Many ESG datasets are produced without the internal controls and audit trails that financial data benefits from. When assurance providers request evidence for specific data points, teams frequently cannot demonstrate how figures were derived, which creates assurance qualifications and reporting delays.
The highest-impact ESG data gaps for most companies are in Scope 3 categories. Moving from spend-based estimates to activity-based or supplier-specific data requires multi-year supplier engagement programmes, data-sharing agreements, and supplier capability building, investment that cannot be made in a single reporting cycle.
Investing in ESG data management software is a common response to data infrastructure gaps. The software can improve aggregation and reporting workflow, but it cannot improve the quality of the underlying data it ingests. Companies that invest in software without first addressing data collection processes and governance find the software adds cost without improving report quality.
A mature ESG data infrastructure assigns clear ownership of each data point to a named role, documents the collection methodology for each metric, maintains an audit trail of data sources and calculations, has internal review and approval processes before data is submitted for reporting, and integrates with financial reporting cycles and assurance timelines. The most advanced programmes have automated data flows from operational systems that reduce manual collection effort and improve timeliness.
ESG data infrastructure design, software selection and implementation, and data quality assessment are specialist areas. Leafr's network includes ESG data specialists who have designed data architectures, selected and implemented software solutions, and prepared companies for assured ESG reporting across multiple sectors.
Environmental data includes energy consumption, greenhouse gas emissions by scope, water use, waste generation and disposal routes, and biodiversity impacts. Social data covers workforce headcount and turnover, pay gap and pay equity analysis, health and safety incidents, training hours, and supply chain labour assessments. Governance data includes board composition, remuneration structures, anti-corruption policies, and tax transparency. The specific metrics required depend on the reporting frameworks and standards the company applies.
Financial data benefits from decades of standardised accounting rules, internal controls, and audit methodology. ESG data is much less standardised: methodologies vary across metrics, data sources are dispersed across operational systems, and internal controls are often informal. This makes ESG assurance more challenging than financial audit and requires companies to invest in documentation and process rigour that financial data collection takes for granted.
ESG data management platforms aggregate data from multiple sources, enable workflow for data collection and approval, and generate reports aligned with common frameworks. They are valuable for companies with complex data landscapes, multiple business units, or high-volume reporting requirements. Smaller companies or those with straightforward data environments may achieve the same outcome with well-designed spreadsheet processes and clear governance, at lower cost.

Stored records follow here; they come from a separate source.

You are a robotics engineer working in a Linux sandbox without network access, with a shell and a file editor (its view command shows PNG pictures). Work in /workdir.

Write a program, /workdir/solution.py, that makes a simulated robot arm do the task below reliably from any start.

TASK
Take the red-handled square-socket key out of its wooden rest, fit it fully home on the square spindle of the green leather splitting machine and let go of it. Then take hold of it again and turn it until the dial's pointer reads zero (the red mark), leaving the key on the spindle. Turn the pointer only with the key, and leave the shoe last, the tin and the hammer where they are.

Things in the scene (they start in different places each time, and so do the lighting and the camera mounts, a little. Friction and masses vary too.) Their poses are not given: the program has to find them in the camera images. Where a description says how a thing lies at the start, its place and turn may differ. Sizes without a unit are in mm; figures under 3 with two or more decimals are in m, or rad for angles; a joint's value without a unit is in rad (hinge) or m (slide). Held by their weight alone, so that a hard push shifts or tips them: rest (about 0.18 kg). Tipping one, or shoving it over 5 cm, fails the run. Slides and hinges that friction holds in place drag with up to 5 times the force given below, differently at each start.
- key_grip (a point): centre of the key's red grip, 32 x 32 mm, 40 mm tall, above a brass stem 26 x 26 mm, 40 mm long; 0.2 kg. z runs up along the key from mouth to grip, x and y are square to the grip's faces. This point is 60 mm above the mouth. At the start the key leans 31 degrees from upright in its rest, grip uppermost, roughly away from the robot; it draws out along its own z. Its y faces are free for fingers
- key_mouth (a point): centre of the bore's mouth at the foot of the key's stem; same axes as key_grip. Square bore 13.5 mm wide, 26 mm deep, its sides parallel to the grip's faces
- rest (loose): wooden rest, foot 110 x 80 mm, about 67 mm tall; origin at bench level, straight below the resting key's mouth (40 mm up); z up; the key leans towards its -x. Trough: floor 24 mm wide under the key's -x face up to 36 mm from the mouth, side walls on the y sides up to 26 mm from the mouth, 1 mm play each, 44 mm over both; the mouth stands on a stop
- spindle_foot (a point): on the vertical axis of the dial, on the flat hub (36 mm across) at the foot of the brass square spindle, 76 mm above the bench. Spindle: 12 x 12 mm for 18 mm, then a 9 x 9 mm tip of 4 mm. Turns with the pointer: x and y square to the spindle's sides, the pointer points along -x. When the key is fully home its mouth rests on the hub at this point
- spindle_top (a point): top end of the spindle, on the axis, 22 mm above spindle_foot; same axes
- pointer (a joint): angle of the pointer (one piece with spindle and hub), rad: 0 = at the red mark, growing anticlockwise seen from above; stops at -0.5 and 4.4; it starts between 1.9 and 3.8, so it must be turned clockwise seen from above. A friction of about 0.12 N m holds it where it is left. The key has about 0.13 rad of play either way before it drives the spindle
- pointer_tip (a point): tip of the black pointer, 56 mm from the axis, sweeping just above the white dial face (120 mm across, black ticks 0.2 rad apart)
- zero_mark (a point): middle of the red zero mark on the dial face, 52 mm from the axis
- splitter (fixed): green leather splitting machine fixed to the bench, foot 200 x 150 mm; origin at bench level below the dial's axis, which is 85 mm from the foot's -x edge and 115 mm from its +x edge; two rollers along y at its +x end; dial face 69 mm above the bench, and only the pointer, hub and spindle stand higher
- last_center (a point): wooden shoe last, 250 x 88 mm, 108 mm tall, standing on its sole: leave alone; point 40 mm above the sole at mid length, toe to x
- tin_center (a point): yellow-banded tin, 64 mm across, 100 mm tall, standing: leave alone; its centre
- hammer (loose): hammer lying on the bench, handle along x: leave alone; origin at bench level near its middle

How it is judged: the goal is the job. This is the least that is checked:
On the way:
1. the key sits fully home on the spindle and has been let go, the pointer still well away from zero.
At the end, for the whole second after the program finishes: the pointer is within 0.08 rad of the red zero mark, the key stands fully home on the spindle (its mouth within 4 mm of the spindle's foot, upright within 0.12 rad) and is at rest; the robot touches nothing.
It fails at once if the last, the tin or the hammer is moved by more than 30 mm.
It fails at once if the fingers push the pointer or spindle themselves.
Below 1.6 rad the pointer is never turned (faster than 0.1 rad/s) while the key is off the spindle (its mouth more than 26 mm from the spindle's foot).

Where data is unavailable for specific metrics, companies should disclose the gap, explain why the data is not available, describe what is being done to address the gap, and where possible use a verified estimation methodology rather than simply omitting the metric. Regulators and assurance providers are more concerned with unexplained omissions than with transparently disclosed data limitations.
Key controls include a documented data collection methodology for each metric, segregation of duties between data preparers and reviewers, a formal approval process before data is submitted for reporting, version control on data collection templates, and an audit trail from source systems to reported figures. These controls are the foundation for third-party assurance and become mandatory in practice under CSRD's assurance requirements.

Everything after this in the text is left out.